The present systematic review and meta-analysis suggests that fibrates may play a role in the secondary prevention of cardiovascular events, mainly MI. These results, however, must be interpreted with caution. Five of the thirteen included trials employed clofibrate, a drug withdrawn from the market in 2002 due to safety concerns related to increased overall mortality. Of note, excluding these trials from the analysis, the protective effect of fibrates was only maintained for the secondary outcome of MI. Furthermore, the limited number of studies weakens the results and validity of some of the analysis performed, particularly the comparison between different fibrates and the assessment of the value of addition of fibrates to statin therapy. Finally, when interpreting the results, it should be noted that moderate heterogeneity was found in the majority of outcomes.

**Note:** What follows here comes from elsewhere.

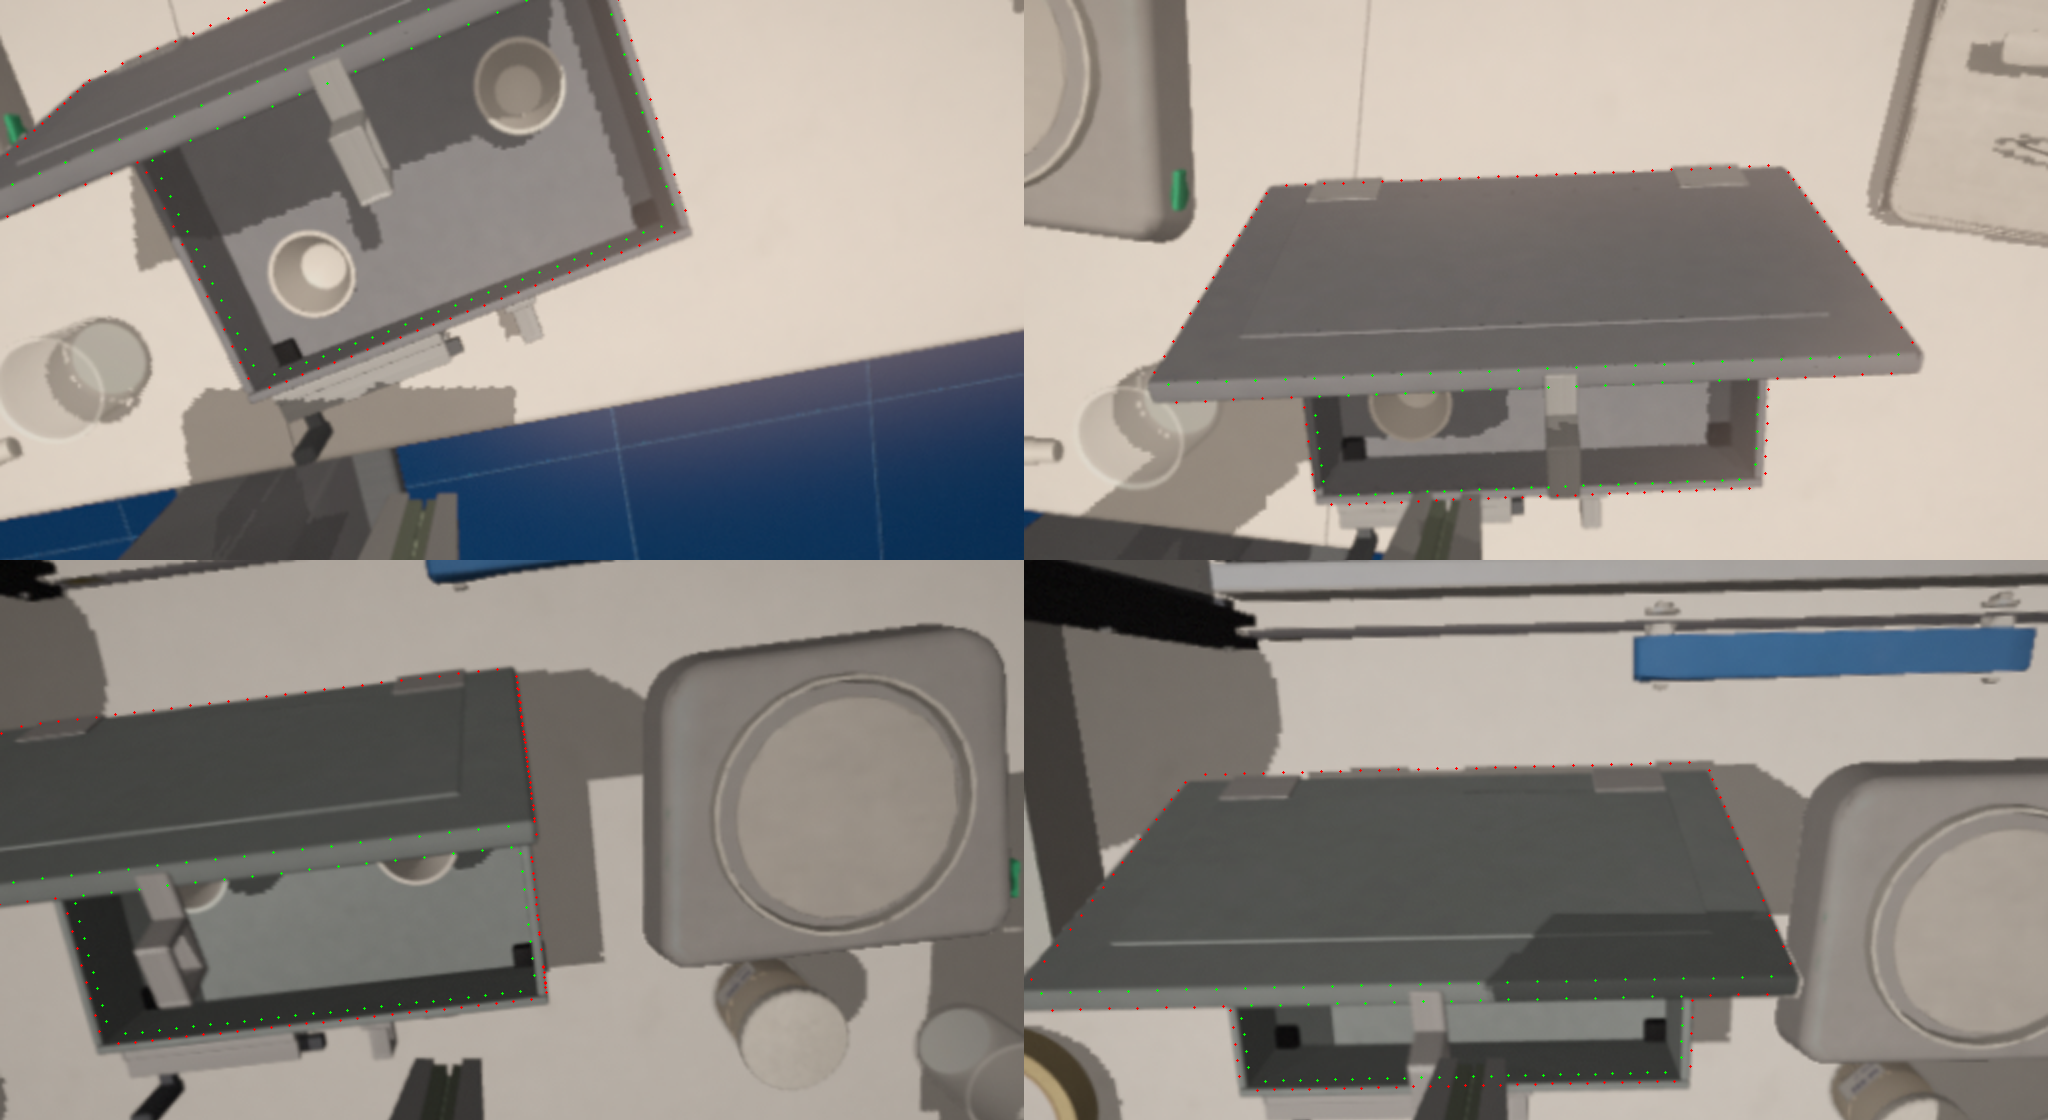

Nevertheless, certain interesting conclusions can be inferred from this analysis, especially the absence of significant differences in the effect of fibrates between genders and different age groups, and between fibrates and placebo regarding adverse effects.

This review suggests that fibrates may play a role in the secondary prevention of cardiovascular events. However, rather than changing indications for initiating fibrates, the review constitutes further evidence to be considered when deciding on lipid-modifying therapy in dyslipidemic patients with a history of CVD.

The authors have no conflicts of interest to declare.